Through my years of artistic experience, I have used almost all the traditional and less traditional materials for creating sculpture. One of my favorite materials to use beside stone and bronze is the wood. Just the material itself has its own characteristics like texture and colors that have a story. That same story, if you can incorporate it with your idea, it can become magical. For this to happen you need a lot of observation and experience.
Which is your favorite project you have worked on so far?
The project that I am working on now is the one that gives me the most satisfaction. It is a project that I am making for the Carving Studio & Sculpture Center in West Rutland, Vermont. This sculptural object is one of the most elaborated projects that I have created. This abstract form has all these curves that give you the sensation of something almost organic, like some life matter. It is curious and interesting that the material that I am using is rough and cold — it’s using Danby marble from Vermont — but seeing the shape of the sculpture it looks very soft and beautiful.
Where do you look for inspiration?
Deep into the nature. It is the infinite book of knowledge. This system is so simple that it is so hard to explain. Form the obvious circles of life to the tiniest organs, it is the best place of research. Just by looking into the microscope over some life matter you will ask 100 questions. By questioning, you feed your curiosity, and it is the curiosity that is responsible for creation. Once you find some particular pattern or system, then your ideas flow. On the end of one creation you get five new ideas, so practically when you start it is difficult to stop.
What did you do to prepare for your very first solo exhibition in 2013?
My first solo exhibition was called “Mo(nu)mental Ideas,” and it was made in a gallery in Ljubljana, Slovenia. I had exhibited about 12 abstract sculptures, made in Carrara marble. It was the exhibition that marked the end of my circle of studies.
For the period of my studies many of my sculptures were guided and made at, and for the moment. They represent the spontaneity of my expression. Being in gallery format, the sculptures were used not only for exhibiting in the galleries but also as a scaled model for the big sculptures. They were and are my MONUMENTAL IDEAS.
“I can tell you to always question everything, that is how you will satisfy your curiosity.” — Aleksandar Eftimovski
As a world traveler, are there ways that different countries give you different inspiration?
In my travels I observed everything, the people, the cities, the nature, the surrounding. That did not give me inspiration in the time, but all the information got stored somewhere in the back of the mind. The combination of this information is the actual root of inspiration. What follows is a careful elaboration of these ideas, development of the same and hard work with many tries. That is what I think inspiration is.
How do you decorate your home?
I decorate my house spontaneously. I like to arrange my place without any previous thoughts, it is just how I feel in the moment. I can say that it is very rustic and colorful. The house is full of art, both two and three dimensional. There is almost zero space on the walls, and on every space where there is supposed to stand only one sculpture piece, there are three. Most of the paintings and drawings are mine but also, I have some pieces from colleagues and friends. We like to share art, because it needs to be seen from more people. Usually I frame the paintings in used antique frames that I carefully select. The flea markets are very inspiring and full of things to be recycled.
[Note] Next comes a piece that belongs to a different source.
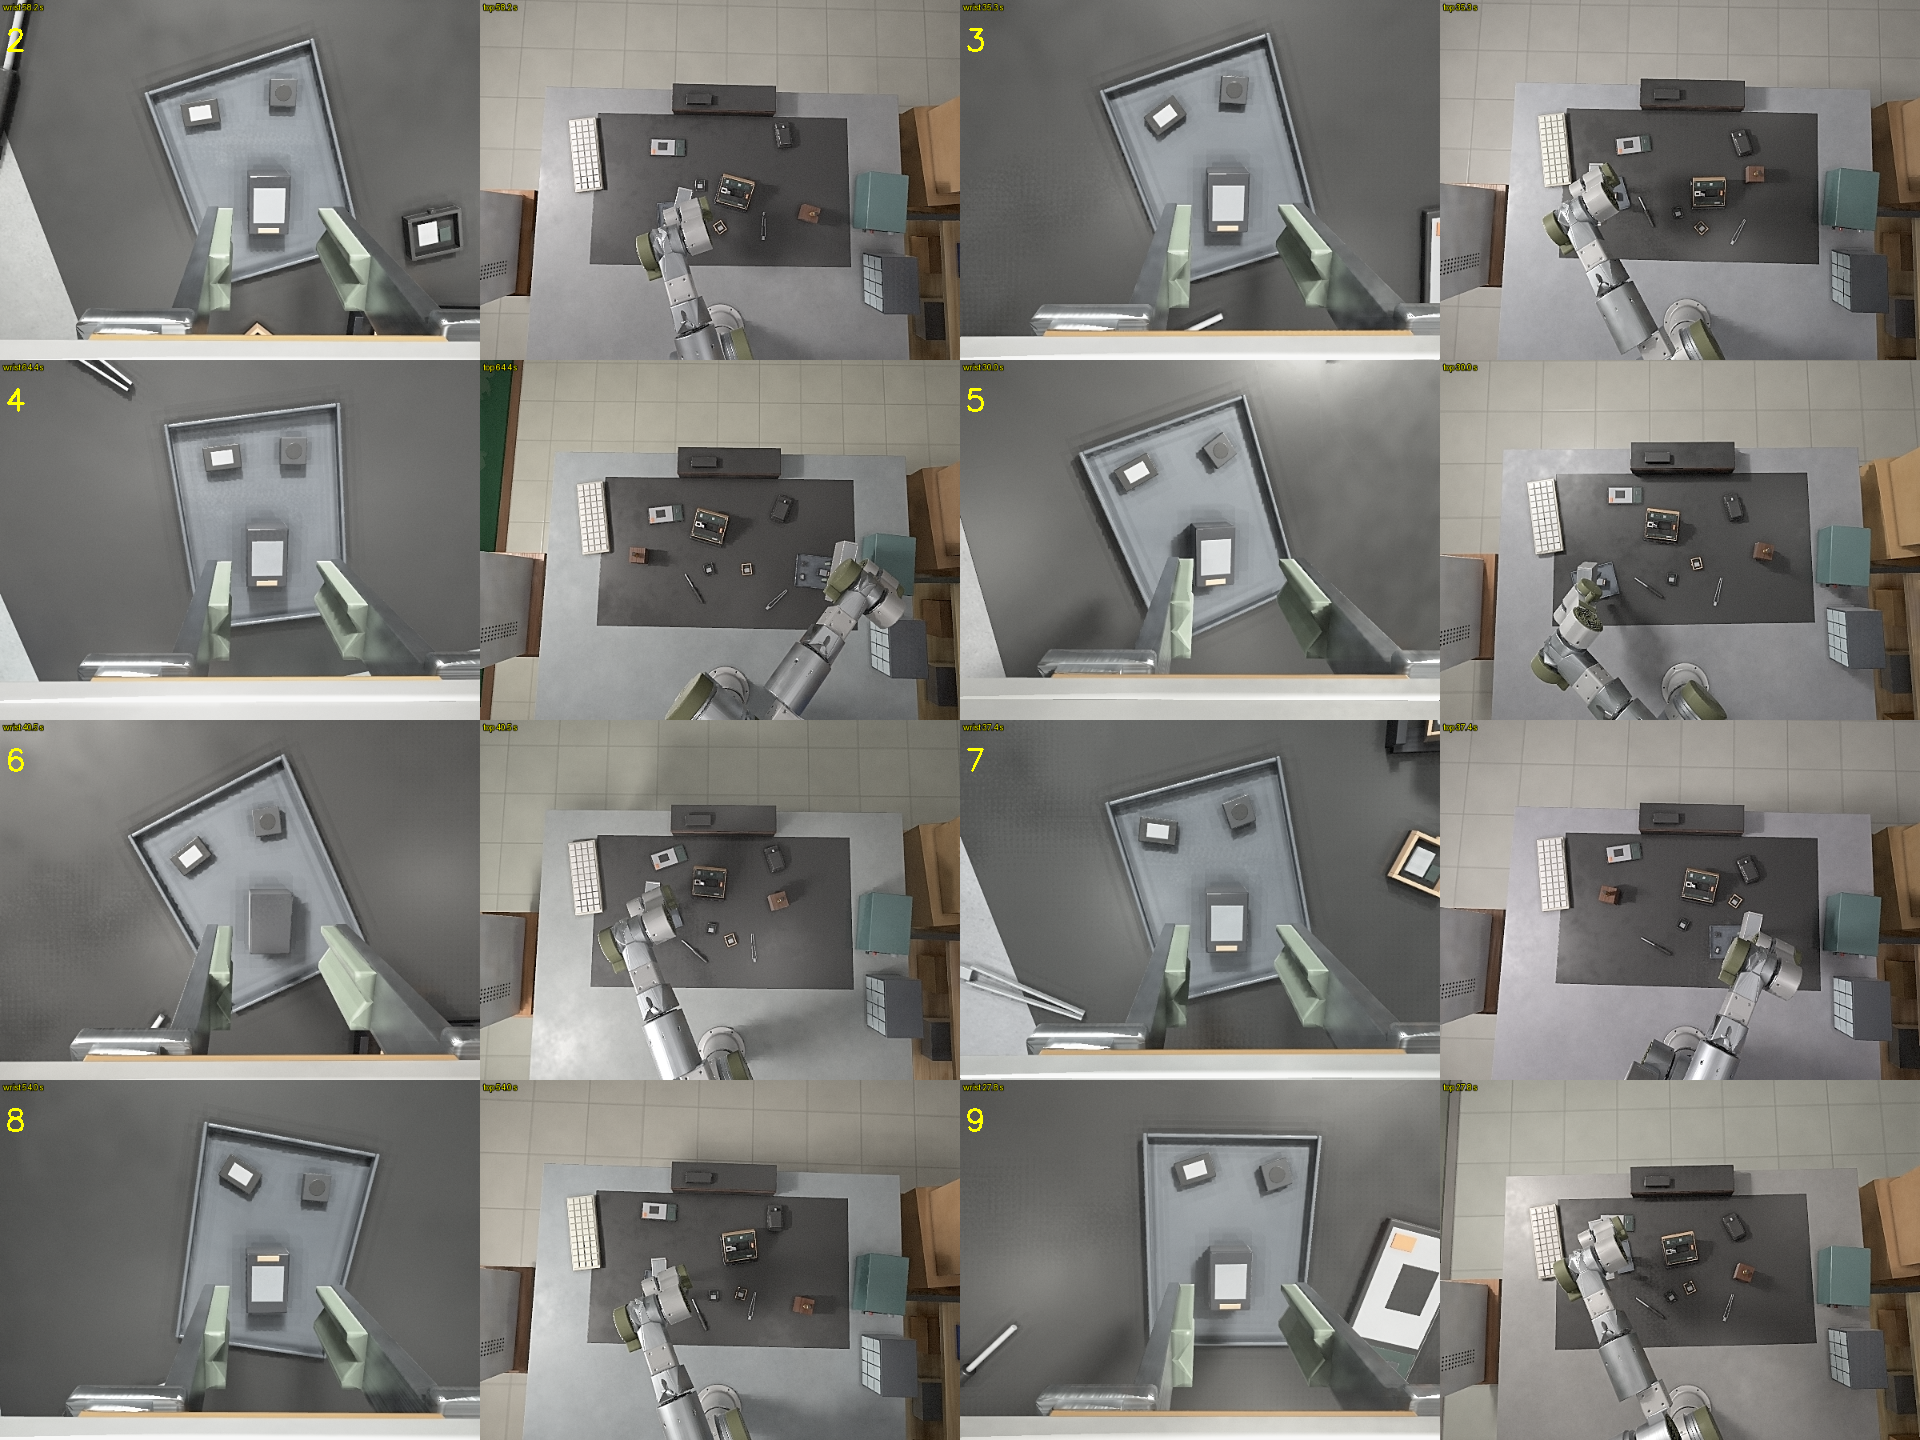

What is your artistic goal?
Sculpture is an art medium that needs to be seen and touched. I like to create large scale sculptures that will be positioned in parks and open spaces, so that people can enjoy them. An interactive sculpture is where I want to go with my art creation. I would like to make big pieces where the kids and the spectators can slide, sit on, pass through. I also like to teach and pass my experience to people so that they can make art and feel free, just the way I feel.
*This interview has been edited for clarity and length.